Multisource Assessments of the FengYun-3D Microwave Humidity Sounder (MWHS) On-Orbit Performance

Abstract

The microwave humidity sounder (MWHS) onboard the Fengyun-3D satellite is providing the data for profiling atmospheric temperature and moisture and has become an important data source for improving the weather forecasts. In this article, three data sources are utilized for assessing the MWHS on-orbit performance, including Global Navigation Satellite System Occultation Sounder (GNOS), ECMWF (European Centre for Medium-Range Weather Forecasts) Re-Analysis (ERA)-Interim reanalysis, and Advanced Technology Microwave Sounder (ATMS) data. GNOS-retrieved atmospheric profiles and the reanalysis data are used as inputs to the community radiative transfer model (CRTM) for simulating the MWHS brightness temperatures at the top of the atmosphere in July 2018 for characterizing the instrument performance.
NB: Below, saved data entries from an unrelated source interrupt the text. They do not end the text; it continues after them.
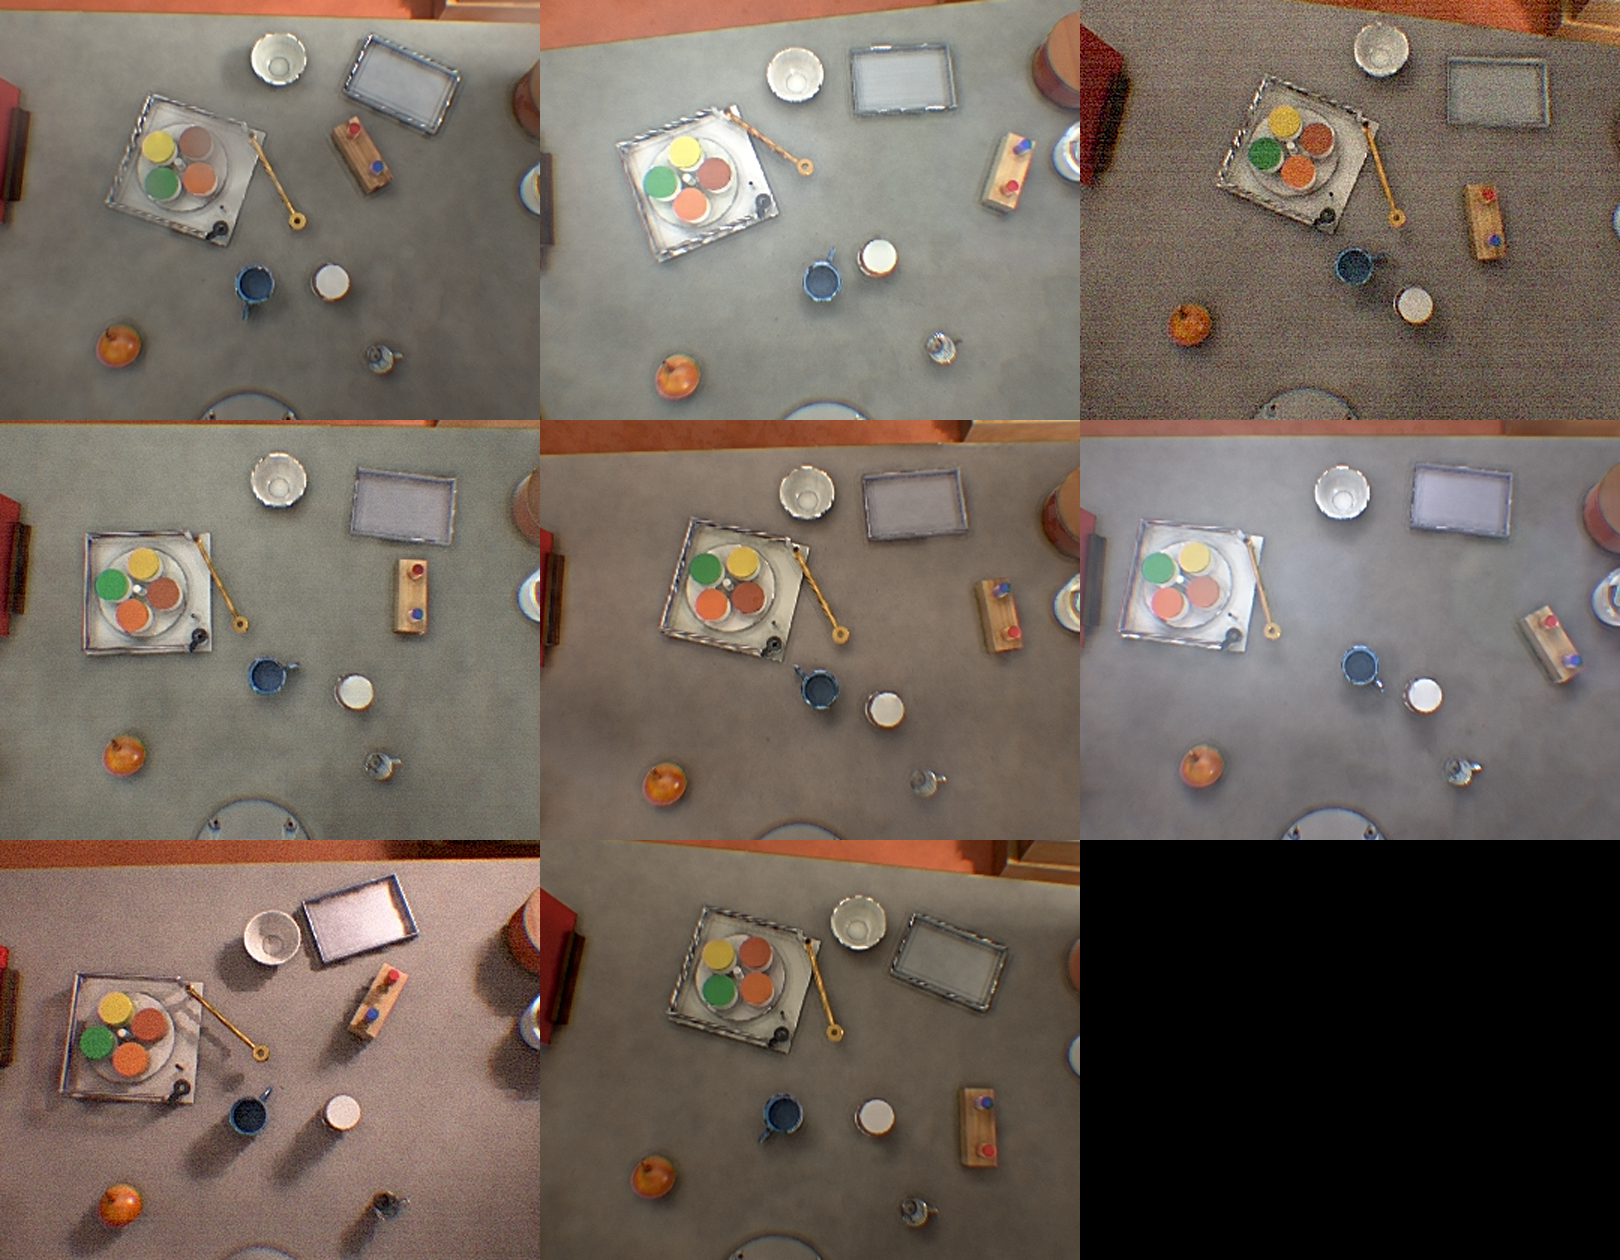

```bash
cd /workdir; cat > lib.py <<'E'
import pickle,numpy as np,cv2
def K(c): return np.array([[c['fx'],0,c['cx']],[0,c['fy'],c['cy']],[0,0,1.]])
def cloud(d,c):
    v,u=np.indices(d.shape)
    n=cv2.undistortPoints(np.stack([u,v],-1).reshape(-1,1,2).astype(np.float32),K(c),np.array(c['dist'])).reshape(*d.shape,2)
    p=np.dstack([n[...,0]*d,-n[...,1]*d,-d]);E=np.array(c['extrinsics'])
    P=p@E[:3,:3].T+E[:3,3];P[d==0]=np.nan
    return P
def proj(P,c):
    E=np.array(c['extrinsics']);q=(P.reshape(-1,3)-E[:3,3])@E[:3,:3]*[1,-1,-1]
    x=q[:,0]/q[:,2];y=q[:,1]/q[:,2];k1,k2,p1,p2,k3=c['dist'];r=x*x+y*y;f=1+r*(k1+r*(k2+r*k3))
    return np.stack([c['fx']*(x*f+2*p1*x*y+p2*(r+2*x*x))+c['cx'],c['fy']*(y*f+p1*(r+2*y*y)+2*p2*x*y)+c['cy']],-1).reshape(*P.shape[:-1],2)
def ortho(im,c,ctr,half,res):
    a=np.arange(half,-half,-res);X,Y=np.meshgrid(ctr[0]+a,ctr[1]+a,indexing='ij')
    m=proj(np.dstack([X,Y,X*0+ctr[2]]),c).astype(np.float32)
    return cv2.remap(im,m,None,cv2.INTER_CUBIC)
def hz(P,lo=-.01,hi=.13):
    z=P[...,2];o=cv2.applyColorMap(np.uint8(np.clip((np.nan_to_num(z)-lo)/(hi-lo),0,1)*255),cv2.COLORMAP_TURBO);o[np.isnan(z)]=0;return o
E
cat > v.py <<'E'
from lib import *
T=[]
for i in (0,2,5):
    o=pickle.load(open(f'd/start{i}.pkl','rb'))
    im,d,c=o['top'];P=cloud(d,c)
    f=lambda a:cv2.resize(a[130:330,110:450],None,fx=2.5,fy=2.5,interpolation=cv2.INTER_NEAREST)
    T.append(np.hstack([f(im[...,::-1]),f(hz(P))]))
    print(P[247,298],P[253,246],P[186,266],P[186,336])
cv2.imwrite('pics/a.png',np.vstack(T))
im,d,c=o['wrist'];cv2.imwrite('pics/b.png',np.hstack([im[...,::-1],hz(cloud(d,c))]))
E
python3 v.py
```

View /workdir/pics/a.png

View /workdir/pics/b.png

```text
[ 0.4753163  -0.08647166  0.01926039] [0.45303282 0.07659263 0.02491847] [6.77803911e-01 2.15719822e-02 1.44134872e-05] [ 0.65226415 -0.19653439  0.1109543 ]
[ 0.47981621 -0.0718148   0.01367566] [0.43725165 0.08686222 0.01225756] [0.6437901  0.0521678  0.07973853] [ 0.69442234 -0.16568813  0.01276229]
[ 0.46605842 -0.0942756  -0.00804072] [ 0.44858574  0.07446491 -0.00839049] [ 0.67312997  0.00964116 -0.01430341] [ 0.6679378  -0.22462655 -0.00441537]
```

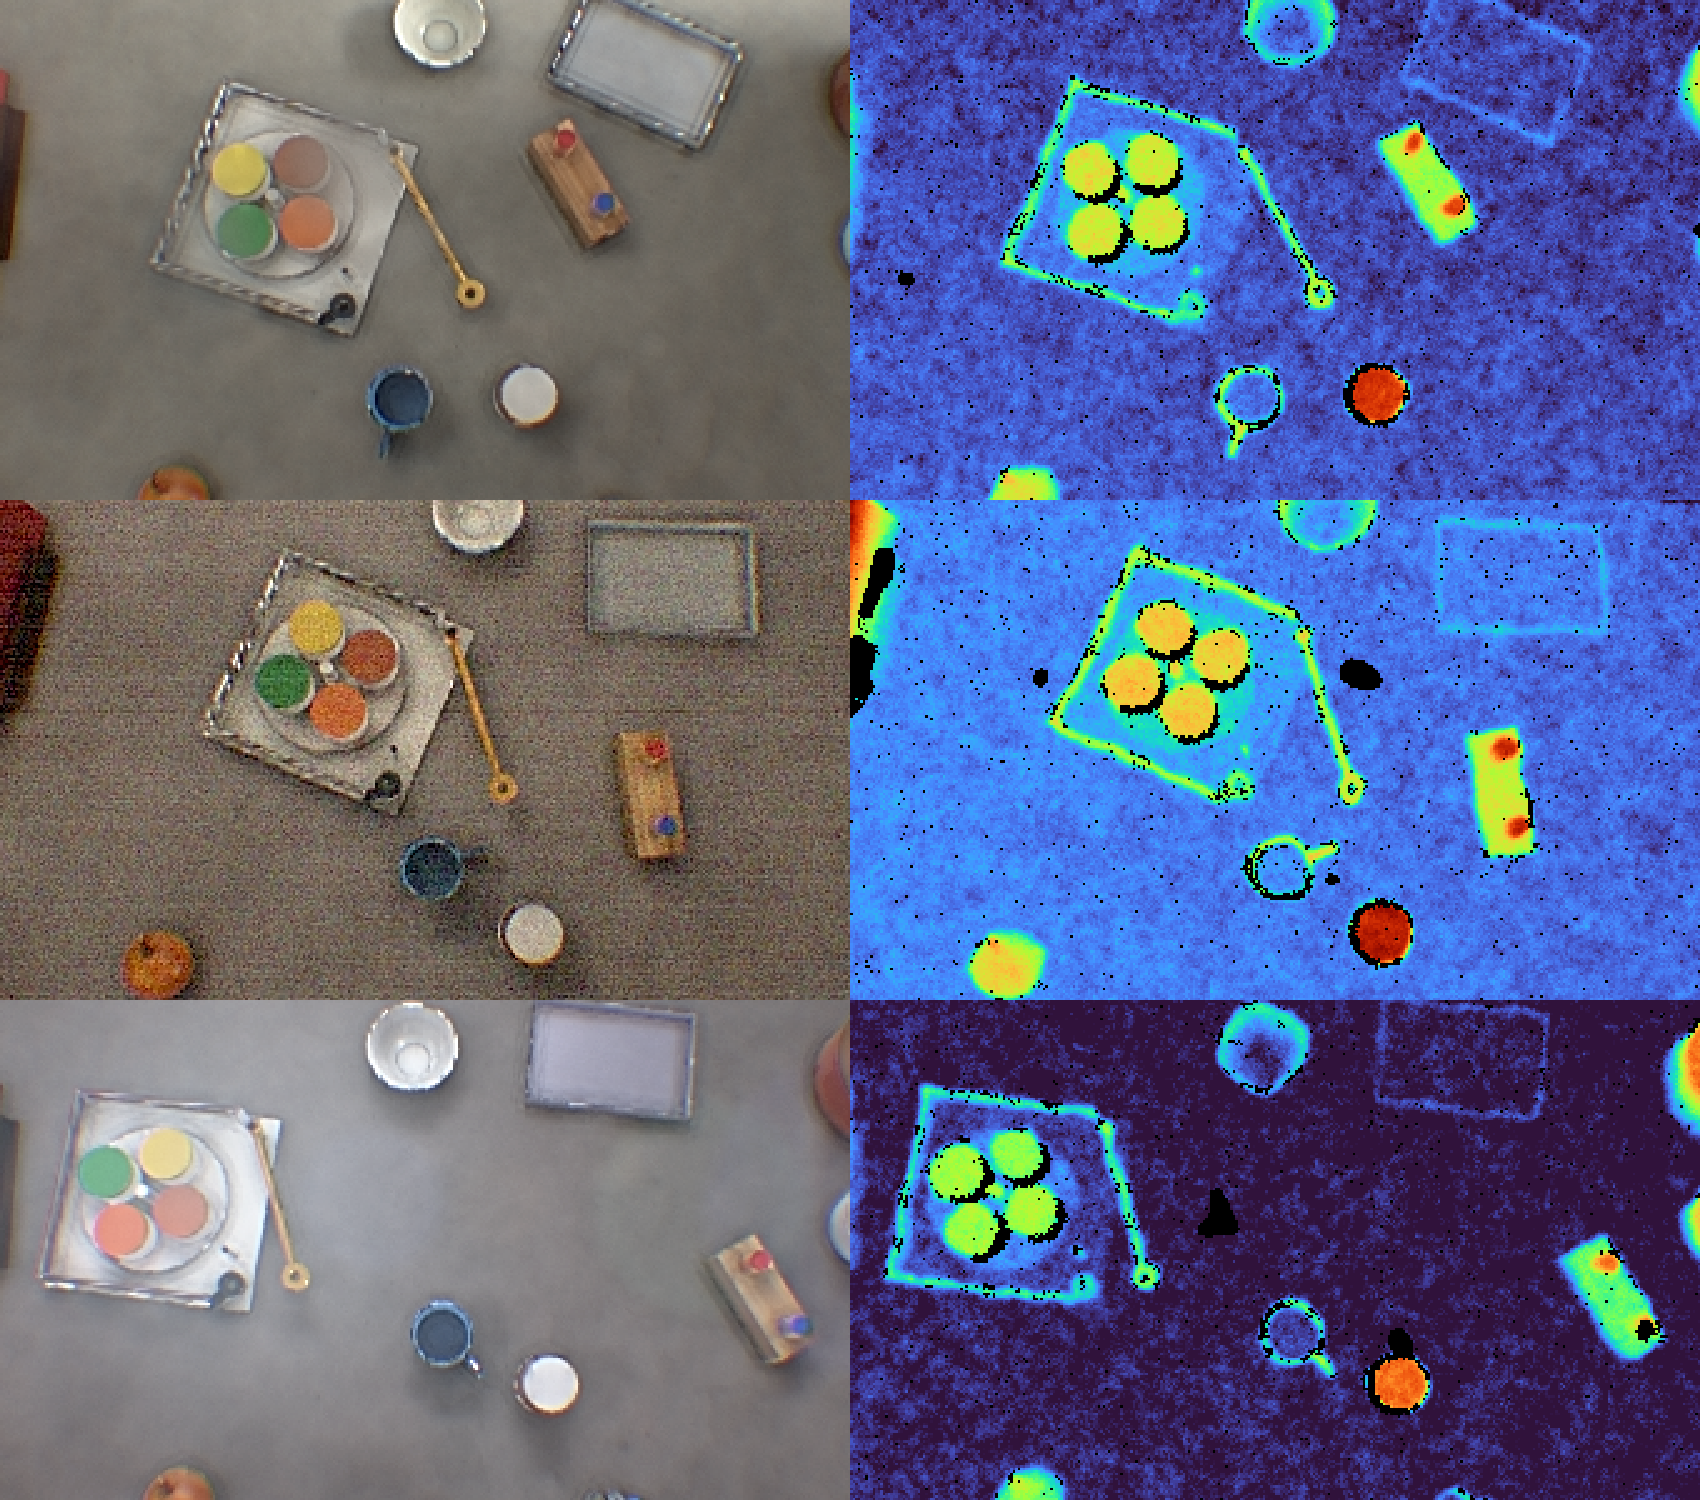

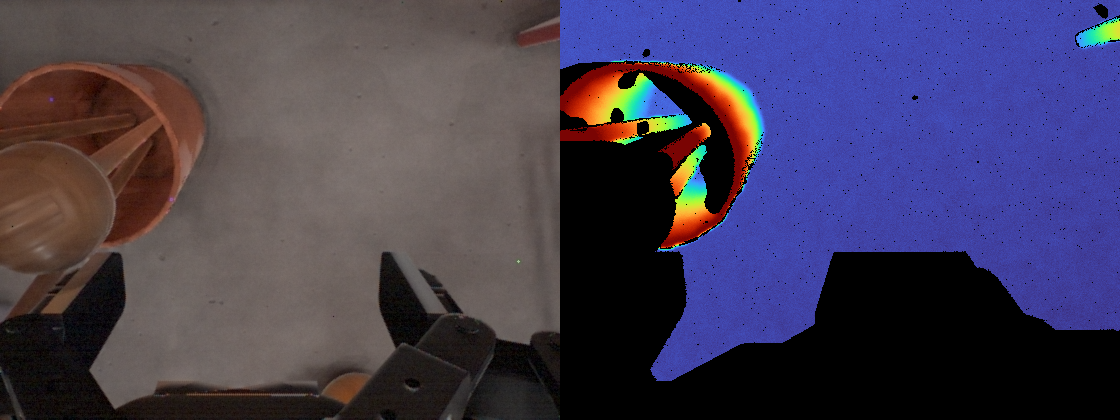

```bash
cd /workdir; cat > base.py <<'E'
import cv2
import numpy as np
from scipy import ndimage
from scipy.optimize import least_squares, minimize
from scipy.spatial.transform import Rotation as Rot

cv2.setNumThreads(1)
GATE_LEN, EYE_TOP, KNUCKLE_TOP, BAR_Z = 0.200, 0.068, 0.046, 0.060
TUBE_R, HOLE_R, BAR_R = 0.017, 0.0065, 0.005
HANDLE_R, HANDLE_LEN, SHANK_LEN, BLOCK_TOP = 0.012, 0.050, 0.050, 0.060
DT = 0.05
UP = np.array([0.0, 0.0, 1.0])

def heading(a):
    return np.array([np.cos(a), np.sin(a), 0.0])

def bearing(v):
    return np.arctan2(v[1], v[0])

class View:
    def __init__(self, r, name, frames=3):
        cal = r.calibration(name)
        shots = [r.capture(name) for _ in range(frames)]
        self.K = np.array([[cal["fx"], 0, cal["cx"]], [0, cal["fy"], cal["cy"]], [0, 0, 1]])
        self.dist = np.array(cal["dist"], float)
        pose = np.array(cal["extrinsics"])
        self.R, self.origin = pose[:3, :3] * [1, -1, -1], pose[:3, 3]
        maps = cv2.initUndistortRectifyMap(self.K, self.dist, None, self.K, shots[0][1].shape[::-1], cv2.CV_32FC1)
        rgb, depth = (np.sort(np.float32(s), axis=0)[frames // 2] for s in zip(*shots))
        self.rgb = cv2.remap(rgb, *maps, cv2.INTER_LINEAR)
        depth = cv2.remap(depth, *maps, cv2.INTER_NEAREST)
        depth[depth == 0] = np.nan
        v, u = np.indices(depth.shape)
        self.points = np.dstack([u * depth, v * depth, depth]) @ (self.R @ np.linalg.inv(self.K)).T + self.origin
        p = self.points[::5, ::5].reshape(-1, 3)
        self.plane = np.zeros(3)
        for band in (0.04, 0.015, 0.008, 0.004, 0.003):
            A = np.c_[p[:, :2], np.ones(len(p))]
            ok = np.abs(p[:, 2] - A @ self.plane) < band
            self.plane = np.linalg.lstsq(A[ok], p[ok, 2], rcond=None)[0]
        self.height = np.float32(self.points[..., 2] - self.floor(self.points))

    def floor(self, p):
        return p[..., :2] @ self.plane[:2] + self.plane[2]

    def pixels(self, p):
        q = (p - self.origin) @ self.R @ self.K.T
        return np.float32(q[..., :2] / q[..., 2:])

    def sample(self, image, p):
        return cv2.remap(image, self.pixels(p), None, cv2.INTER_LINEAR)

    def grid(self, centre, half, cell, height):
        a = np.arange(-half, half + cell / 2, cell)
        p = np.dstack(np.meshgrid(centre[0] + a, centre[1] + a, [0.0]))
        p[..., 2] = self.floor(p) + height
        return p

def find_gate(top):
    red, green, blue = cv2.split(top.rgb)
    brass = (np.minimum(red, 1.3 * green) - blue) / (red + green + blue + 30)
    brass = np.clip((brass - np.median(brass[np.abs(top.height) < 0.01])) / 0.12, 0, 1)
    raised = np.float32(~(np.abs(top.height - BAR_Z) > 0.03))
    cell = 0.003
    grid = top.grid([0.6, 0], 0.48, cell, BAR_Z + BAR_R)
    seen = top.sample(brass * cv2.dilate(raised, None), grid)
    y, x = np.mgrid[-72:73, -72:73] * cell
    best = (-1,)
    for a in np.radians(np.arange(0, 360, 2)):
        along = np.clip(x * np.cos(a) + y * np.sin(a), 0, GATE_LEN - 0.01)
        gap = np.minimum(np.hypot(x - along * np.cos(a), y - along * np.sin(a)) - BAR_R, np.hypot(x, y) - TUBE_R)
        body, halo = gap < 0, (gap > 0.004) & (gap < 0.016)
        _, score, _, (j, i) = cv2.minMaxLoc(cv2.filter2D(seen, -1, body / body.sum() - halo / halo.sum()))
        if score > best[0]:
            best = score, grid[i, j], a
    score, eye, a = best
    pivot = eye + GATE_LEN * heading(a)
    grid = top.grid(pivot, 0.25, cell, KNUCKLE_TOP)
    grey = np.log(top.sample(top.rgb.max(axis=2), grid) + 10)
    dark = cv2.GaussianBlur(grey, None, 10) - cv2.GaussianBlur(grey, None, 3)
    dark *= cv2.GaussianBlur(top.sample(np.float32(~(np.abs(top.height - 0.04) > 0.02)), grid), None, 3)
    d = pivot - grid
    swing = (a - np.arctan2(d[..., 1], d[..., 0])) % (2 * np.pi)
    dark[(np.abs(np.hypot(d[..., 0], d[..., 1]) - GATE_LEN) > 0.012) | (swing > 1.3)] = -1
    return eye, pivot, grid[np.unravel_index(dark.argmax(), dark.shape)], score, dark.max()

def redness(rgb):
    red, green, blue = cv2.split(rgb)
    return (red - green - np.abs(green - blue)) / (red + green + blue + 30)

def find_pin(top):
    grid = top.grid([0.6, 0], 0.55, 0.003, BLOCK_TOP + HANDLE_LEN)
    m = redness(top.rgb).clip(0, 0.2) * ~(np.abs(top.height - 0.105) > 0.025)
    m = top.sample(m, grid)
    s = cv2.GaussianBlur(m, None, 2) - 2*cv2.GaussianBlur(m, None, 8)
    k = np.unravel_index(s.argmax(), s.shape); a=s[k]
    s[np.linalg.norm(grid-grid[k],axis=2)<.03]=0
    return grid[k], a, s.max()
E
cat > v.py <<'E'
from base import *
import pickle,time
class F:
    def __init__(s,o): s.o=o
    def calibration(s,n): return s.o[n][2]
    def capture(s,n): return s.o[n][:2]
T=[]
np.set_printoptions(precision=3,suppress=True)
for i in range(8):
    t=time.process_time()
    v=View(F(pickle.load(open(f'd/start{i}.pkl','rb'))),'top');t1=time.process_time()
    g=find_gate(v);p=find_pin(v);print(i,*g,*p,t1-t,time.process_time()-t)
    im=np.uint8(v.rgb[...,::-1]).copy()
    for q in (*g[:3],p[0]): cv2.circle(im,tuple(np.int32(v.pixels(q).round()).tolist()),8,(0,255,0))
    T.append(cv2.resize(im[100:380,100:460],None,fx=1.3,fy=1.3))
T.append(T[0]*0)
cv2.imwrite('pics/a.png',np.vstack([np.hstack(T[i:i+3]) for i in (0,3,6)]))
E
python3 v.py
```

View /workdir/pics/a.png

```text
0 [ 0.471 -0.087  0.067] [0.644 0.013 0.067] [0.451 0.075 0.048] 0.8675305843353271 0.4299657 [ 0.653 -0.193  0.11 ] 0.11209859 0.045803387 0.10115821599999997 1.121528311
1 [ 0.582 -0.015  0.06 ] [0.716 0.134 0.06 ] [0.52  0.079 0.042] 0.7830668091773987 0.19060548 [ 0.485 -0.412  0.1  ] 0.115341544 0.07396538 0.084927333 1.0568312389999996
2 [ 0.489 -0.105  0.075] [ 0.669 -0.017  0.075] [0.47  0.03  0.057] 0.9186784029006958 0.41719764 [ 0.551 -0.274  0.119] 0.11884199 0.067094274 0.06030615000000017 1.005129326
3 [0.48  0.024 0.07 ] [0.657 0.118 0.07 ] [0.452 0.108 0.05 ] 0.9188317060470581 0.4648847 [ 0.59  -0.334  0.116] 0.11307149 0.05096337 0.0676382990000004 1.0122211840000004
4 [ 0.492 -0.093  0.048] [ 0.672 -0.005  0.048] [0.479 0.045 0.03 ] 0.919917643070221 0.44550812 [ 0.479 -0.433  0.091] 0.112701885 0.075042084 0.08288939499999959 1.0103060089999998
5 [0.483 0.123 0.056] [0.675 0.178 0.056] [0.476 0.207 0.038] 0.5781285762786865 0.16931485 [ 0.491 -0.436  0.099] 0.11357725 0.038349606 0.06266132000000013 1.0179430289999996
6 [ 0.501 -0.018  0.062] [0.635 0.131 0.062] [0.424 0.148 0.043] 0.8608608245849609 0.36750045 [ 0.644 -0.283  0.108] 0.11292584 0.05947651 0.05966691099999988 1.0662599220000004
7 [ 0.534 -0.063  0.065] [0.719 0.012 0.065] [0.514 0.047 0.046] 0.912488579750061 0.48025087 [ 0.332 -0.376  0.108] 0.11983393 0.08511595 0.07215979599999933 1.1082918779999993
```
Since ATMS is a well-calibrated microwave sounding instrument onboard both Suomi NPP and NOAA-20 satellites, its measurements are also collocated with MWHS data for a consensus analysis using the simultaneous nadir overpasses (SNOs) method. In comparing GNOS simulations, MWHS upper air temperature sounding channels (3–6) have relatively larger biases (less than 2.5 K) than the water vapor sounding channels. However, the standard deviation of the difference between observations and simulations (O-B) is larger for water vapor sounding channels. For ERA simulations, MWHS sounding channels exhibit negative biases similar to GNOS results but the standard deviation of O-B at the water vapor channels is much smaller. When compared with ATMS water vapor channels, MWHS biases are mostly negative and agree with those from ERA simulation. Thus, the large uncertainty in simulating MWHS water vapor sounding channels from GNOS could result from the poor input water vapor profiles and high water vapor variability in the lower troposphere.